Tag Archives: human rights

Enslaved For A Generation

Darshan & Banarsi

Till last month, I had not heard of Banarasi and Darshan Singh, a couple from Punjab who were previously caught in the clutches of bonded labour. Chances are that you still haven’t. Their story, as they retold it for the media at a press conference where I was present and later at a television studio where also I was present, is an astounding tale. Their story is a story of about 22 years of slavery in a Punjab rice mill till they were rescued by Volunteers for Social Justice (VSJ) in June. During these years, as they recounted, they were kept in total confinement with no freedom to even go and drink water without the say-so of a security guard whose job was to keep watch on their movements. Their children were born in slavery and when the time came for their children to be married, the slave owner decided whom they should get married to and the marriage expenses were added to their debt.

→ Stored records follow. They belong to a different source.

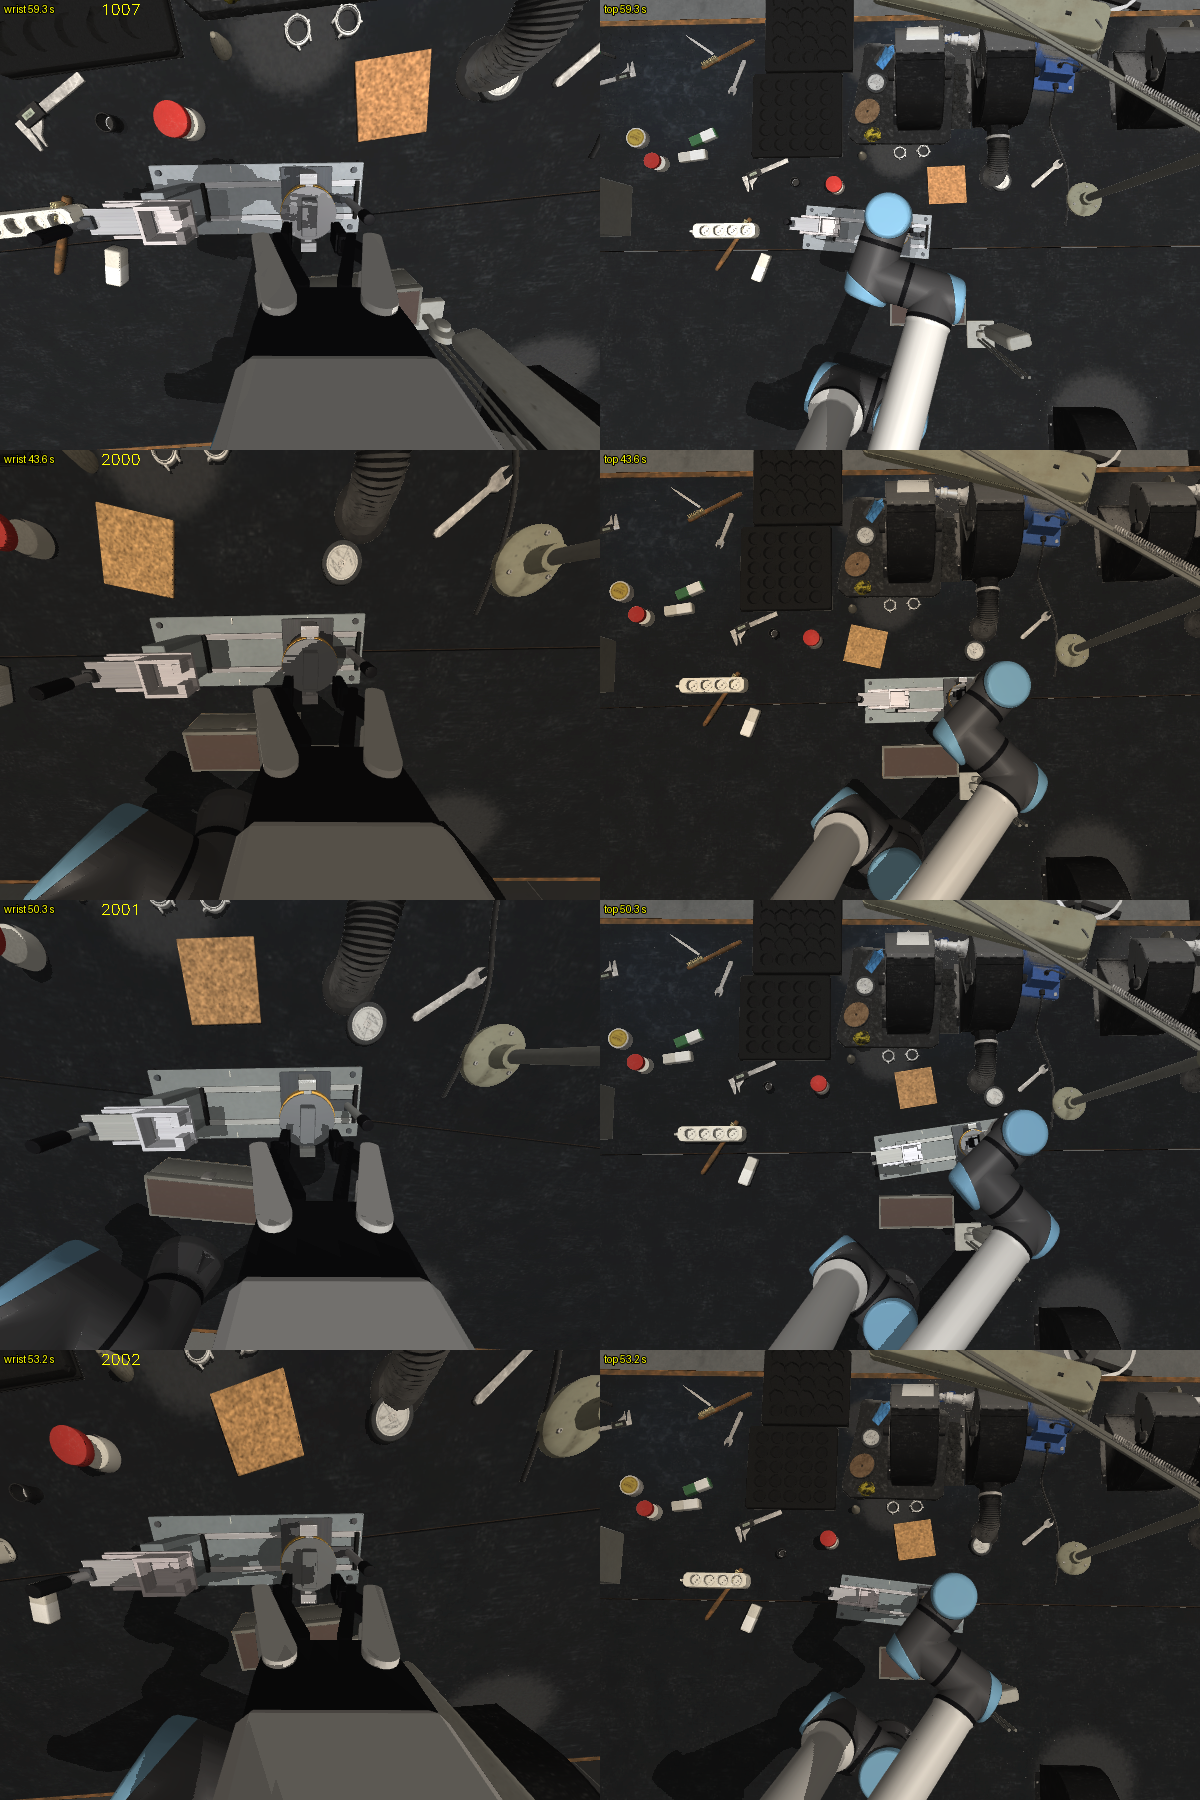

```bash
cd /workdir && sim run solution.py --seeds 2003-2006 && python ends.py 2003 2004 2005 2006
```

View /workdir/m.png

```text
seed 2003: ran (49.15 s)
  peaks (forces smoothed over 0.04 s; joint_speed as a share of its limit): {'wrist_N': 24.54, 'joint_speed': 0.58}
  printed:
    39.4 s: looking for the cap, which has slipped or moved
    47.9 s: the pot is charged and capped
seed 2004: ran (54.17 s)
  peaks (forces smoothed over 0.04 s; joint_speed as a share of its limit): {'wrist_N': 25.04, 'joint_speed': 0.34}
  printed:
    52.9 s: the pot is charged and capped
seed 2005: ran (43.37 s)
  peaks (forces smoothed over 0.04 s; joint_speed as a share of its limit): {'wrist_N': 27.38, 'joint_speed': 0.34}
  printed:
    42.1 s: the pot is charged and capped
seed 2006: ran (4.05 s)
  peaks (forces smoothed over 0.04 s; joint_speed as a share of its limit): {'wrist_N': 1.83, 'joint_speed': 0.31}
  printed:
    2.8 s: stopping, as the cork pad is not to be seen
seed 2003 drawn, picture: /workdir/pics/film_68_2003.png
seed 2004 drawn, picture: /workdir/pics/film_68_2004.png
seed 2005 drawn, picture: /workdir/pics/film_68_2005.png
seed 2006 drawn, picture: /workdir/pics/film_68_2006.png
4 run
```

Banarsi and Darshan, who were fortunate enough to be rescued and then tell their stories, are not alone. Estimates by experts are that close to 11 million people are enslaved in India as bonded labourers because of a small sum of money that they once took as an advance before circumstances ensured that they could never come out.

Organisations like International Justice Mission (IJM) and others who are part of the Bandhua 1947 Campaign are able to reach out and rescue a tiny number of these. The rest are doomed to continue in slavery unless the provisions of the Bonded Labour System (Abolition) Act, 1976, are strictly enforced by the state, whose duty it is to ensure that every Indian citizen enjoys their basic human rights – for that is what bonded labour is – a violation of one’s right to live with freedom and dignity.